Capítulo 17
Abadía de mujeres de Clairets y Etilleux,
Perche, enero de 1307
Charles d’Ecluzole estaba en lo cierto. Valezan y sus asesinos habían vuelto a su guarida provisional de Etilleux.
A Plaisance, que exigía explicaciones, furiosa por haber quedado prisionera en su despacho y, sobre todo, atemorizada por el rapto de Alexia, Mortagne respondió:
—Ninguna excusa podría atenuar la manera en que me he comportado con vos.
—¡Me traen sin cuidado vuestras excusas, Mortagne! —silbó la abadesa, fuera de sí—. Es más, se trata del menor de mis problemas. ¿Qué vais a hacer? ¿La encontraréis? ¿Sana y salva? ¡Oh, cuánto le odio, le execro y estoy segura de que Dios me lo perdona! Es un monstruo, un demonio del que urge deshacerse. Sobre este punto, teníais razón.
—Entonces, rezad por nosotros.
—¿Y qué os creéis que hago en este mismo instante?
La hosquedad la abandonó. Suplicó con una voz muy débil, una voz de niña:
—¿Y vos?, ¿volveréis a salvo? Desconocéis su número en Etilleux.
—Es cierto, pero ellos subestiman mi furor. Hasta muy pronto, mi señora.
Mortagne, su baile, dos hombres de armas y un caballo suplementario partieron al caer la noche.
Plaisance de Champlois le daba vueltas a la cabeza desde la partida del conde, negándose a imaginar lo peor, pero lo peor se negaba a abandonar su pensamiento.
Un desierto. En unas semanas su vida se había convertido en un desierto. Hasta los hermosos recuerdos de su infancia junto a la madre Catherine de Normilly la habían abandonado. Esta abadía, que había sido una suerte de antesala del paraíso para ella, le parecía ahora hostil. Plaisance se levantó de su mesa de trabajo.

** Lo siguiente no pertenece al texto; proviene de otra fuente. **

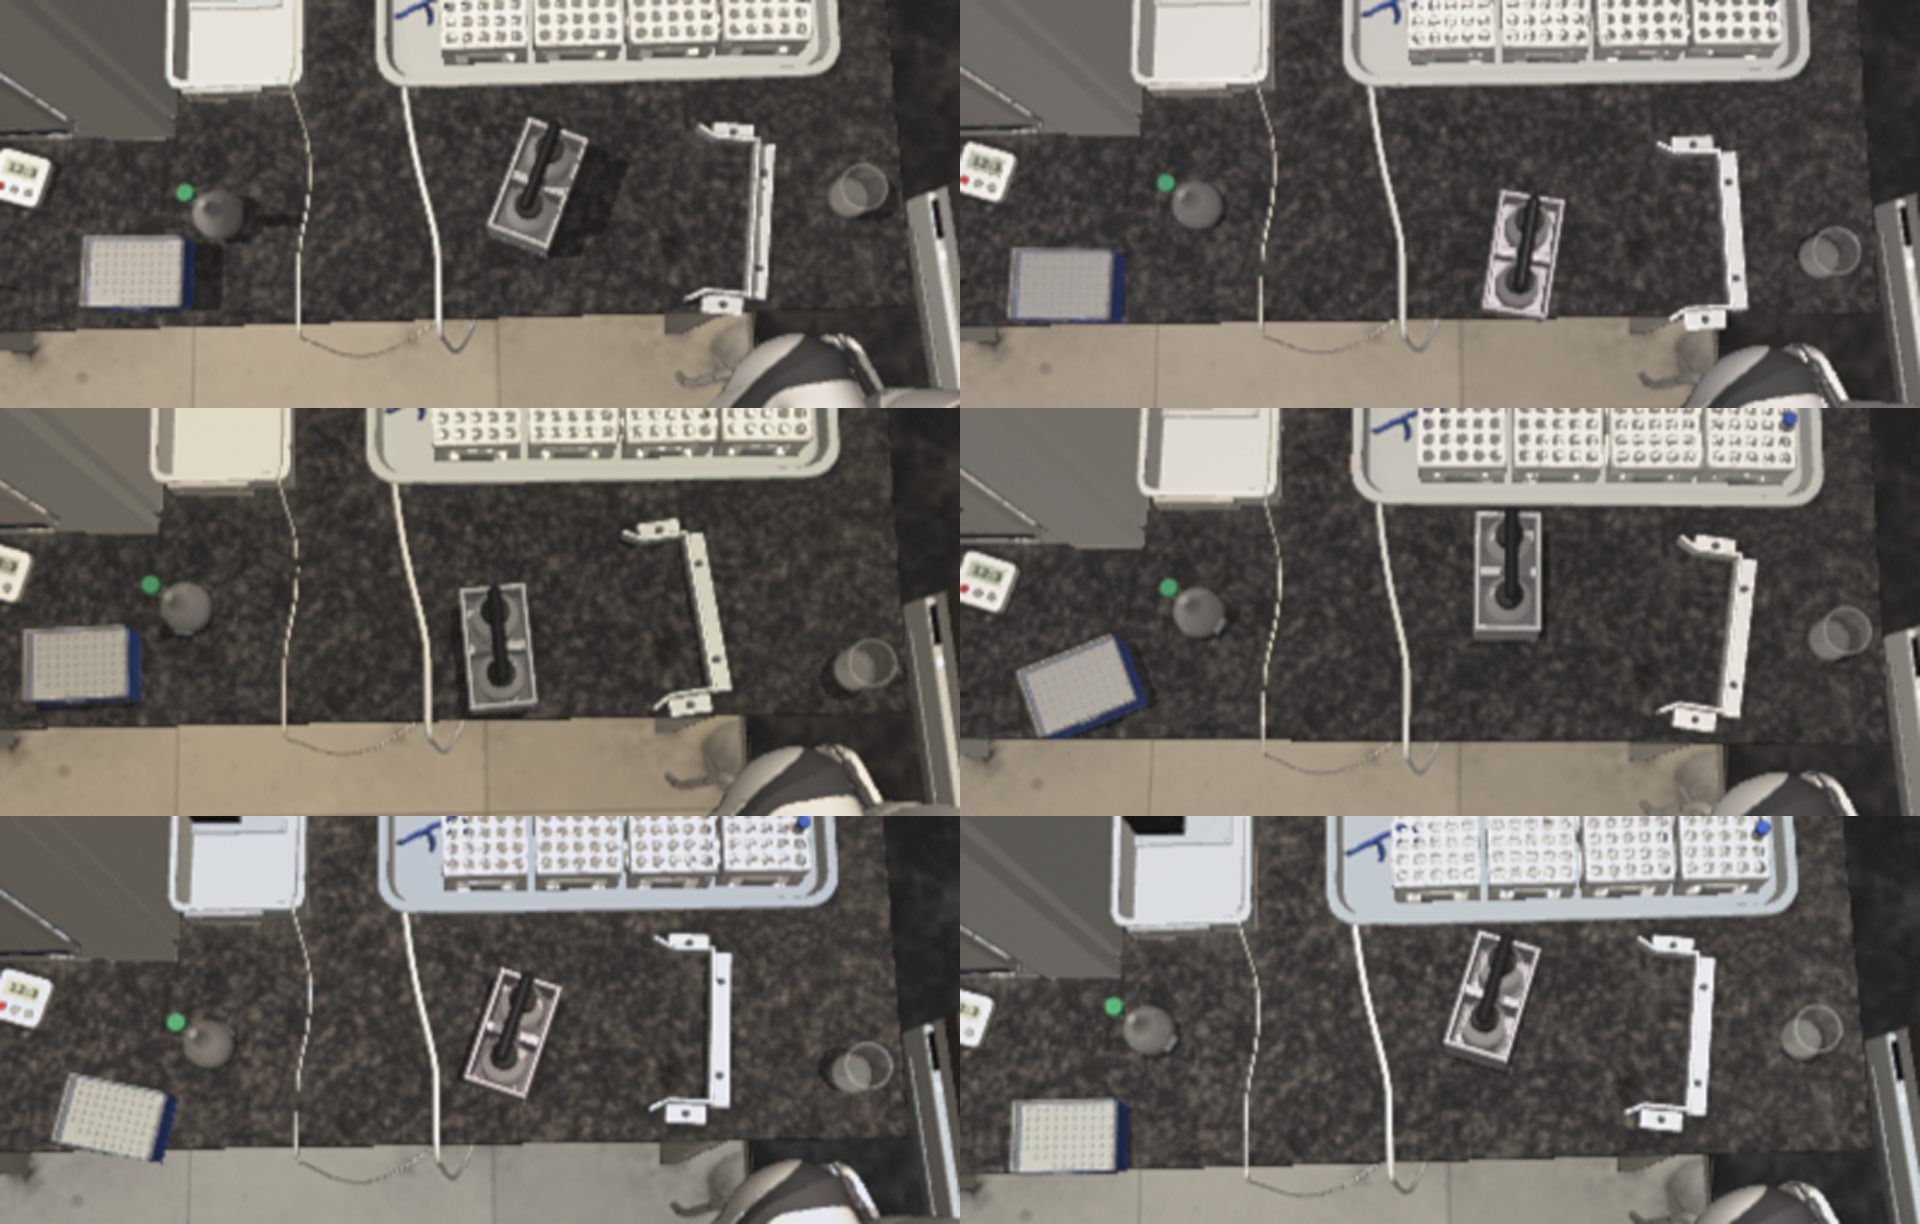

Una presencia amiga. Un rostro de amable complicidad. Lo necesitaba imperiosamente esa noche. Hermione. Al fin y al cabo, podía ofrecer el pretexto de su reciente herida para justificar su necesidad de compañía.
La luz reflejada por los candeleras vibraba detrás de la piel aceitosa que recubría la pequeña ventana del herbarium. Plaisance suspiró aliviada. Temía que la apoticaria hubiera ido ya al dormitorio principal. Tendría seguramente algunas hierbas medicinales que preparar con la luna. La dulce calma de su hija la apaciguaría.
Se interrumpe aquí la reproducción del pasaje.